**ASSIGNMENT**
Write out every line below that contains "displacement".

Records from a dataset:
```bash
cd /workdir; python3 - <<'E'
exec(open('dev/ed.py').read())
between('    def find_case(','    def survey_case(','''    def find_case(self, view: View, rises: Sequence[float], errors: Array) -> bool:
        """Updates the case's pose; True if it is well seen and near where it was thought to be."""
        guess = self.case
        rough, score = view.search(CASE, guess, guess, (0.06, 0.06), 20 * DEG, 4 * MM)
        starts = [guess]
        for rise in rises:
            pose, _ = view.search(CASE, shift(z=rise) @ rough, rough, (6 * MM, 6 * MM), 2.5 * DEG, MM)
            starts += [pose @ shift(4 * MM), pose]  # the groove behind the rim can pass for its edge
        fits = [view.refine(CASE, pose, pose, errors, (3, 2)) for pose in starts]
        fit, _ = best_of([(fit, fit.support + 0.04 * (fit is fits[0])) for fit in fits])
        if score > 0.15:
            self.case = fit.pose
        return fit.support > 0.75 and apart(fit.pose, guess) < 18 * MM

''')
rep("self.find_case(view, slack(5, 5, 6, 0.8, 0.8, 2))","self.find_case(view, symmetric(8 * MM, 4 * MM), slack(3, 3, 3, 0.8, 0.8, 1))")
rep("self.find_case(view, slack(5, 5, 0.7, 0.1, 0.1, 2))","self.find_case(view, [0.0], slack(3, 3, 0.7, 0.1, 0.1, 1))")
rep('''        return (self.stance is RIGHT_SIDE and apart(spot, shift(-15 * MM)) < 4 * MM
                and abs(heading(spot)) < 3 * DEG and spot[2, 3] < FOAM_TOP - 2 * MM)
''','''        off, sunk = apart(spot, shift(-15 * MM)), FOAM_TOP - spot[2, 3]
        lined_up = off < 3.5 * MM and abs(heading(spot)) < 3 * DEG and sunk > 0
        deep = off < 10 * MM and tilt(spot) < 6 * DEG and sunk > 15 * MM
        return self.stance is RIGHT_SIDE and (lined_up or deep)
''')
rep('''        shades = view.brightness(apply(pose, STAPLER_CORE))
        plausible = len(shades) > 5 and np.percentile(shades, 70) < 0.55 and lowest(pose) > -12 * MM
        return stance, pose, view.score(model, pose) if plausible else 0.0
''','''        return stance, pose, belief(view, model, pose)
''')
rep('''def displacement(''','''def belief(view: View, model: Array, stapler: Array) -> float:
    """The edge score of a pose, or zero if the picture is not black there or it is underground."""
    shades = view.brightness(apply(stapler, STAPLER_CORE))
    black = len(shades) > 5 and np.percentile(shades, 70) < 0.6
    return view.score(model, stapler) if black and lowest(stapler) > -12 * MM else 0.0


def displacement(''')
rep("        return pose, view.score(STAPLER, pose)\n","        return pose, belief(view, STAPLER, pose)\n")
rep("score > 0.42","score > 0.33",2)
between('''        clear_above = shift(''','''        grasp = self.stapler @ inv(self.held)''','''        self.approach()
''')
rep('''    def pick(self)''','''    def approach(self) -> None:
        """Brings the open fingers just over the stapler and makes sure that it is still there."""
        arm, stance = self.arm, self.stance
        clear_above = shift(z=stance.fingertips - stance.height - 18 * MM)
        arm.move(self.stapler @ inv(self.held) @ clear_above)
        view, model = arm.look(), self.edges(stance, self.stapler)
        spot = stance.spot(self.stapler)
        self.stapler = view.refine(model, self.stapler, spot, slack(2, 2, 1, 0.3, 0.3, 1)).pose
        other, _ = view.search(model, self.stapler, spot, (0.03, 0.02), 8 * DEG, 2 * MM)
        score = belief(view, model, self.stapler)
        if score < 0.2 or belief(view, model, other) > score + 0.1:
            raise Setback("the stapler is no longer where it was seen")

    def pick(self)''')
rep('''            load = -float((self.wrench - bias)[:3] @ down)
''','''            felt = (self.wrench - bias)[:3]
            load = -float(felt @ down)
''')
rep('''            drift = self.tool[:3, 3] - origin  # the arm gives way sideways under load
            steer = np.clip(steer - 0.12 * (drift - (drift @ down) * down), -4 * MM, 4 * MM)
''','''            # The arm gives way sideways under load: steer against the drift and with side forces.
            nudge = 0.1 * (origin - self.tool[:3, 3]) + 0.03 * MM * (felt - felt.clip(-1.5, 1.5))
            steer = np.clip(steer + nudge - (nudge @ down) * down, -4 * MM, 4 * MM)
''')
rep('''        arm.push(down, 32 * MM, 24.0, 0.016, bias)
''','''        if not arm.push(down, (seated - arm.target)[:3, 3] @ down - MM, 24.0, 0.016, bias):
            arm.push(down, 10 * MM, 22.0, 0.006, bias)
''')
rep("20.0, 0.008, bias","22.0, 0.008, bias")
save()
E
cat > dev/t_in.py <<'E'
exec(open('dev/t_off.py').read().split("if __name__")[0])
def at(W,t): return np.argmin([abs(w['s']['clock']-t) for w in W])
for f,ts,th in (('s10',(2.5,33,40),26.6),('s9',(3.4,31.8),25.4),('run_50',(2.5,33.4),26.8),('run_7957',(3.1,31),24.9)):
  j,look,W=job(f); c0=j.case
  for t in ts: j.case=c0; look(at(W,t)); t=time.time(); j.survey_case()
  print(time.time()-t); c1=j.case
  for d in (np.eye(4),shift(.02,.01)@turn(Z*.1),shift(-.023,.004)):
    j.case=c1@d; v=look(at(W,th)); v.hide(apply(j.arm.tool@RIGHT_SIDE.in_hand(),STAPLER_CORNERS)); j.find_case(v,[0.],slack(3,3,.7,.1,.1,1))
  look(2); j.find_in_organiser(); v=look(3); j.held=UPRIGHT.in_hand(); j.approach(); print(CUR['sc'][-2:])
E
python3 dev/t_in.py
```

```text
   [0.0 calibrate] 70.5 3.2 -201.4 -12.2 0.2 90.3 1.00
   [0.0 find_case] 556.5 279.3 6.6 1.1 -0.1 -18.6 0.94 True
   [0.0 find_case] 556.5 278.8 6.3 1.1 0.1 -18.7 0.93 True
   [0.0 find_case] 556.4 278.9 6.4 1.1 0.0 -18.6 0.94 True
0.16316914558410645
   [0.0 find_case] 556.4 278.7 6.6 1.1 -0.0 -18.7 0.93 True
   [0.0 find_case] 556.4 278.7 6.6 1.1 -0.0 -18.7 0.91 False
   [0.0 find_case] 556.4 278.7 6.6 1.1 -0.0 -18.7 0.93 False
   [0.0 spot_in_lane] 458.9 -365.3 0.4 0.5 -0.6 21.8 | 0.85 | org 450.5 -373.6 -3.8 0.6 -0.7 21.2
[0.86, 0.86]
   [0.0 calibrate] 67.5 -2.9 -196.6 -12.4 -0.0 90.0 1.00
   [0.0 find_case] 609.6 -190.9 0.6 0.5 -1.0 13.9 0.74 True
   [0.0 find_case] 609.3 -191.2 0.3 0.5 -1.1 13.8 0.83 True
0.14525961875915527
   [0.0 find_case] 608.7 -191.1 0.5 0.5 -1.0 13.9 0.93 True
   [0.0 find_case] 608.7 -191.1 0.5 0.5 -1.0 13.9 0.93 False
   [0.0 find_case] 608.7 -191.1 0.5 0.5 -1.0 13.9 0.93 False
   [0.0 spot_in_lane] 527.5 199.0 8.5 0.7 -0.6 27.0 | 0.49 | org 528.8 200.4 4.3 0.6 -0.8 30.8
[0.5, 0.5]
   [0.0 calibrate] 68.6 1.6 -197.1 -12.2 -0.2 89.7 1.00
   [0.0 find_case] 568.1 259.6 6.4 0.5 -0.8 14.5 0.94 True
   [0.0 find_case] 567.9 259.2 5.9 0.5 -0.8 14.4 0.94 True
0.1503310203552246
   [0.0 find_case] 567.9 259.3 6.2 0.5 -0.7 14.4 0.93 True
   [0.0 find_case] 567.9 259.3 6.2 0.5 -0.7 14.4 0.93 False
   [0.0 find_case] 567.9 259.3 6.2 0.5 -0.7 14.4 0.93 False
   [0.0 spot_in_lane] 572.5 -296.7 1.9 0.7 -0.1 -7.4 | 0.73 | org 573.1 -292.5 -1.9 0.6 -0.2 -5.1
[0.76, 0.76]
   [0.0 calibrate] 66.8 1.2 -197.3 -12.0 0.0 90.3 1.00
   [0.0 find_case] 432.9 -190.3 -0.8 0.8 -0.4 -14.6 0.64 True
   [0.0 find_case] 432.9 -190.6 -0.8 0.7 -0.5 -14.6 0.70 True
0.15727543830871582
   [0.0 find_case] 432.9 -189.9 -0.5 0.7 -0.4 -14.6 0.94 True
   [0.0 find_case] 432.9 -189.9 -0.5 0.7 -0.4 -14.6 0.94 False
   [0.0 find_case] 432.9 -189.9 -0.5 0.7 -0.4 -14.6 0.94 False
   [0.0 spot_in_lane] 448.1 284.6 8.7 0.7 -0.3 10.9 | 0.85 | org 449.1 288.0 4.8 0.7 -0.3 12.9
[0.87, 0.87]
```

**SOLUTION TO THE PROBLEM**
rep('''def displacement(''','''def belief(view: View, model: Array, stapler: Array) -> float:
def displacement(''')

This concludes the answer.